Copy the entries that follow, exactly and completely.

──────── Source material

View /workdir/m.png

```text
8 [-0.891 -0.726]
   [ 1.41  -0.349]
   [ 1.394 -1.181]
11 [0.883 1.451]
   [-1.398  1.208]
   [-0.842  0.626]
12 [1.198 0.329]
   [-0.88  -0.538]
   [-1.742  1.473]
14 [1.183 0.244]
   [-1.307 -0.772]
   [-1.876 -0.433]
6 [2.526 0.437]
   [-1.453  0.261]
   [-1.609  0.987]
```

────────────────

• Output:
View /workdir/m.png

```text
8 [-0.891 -0.726]
   [ 1.41  -0.349]
   [ 1.394 -1.181]
11 [0.883 1.451]
   [-1.398  1.208]
   [-0.842  0.626]
12 [1.198 0.329]
   [-0.88  -0.538]
   [-1.742  1.473]
14 [1.183 0.244]
   [-1.307 -0.772]
   [-1.876 -0.433]
6 [2.526 0.437]
   [-1.453  0.261]
   [-1.609  0.987]
```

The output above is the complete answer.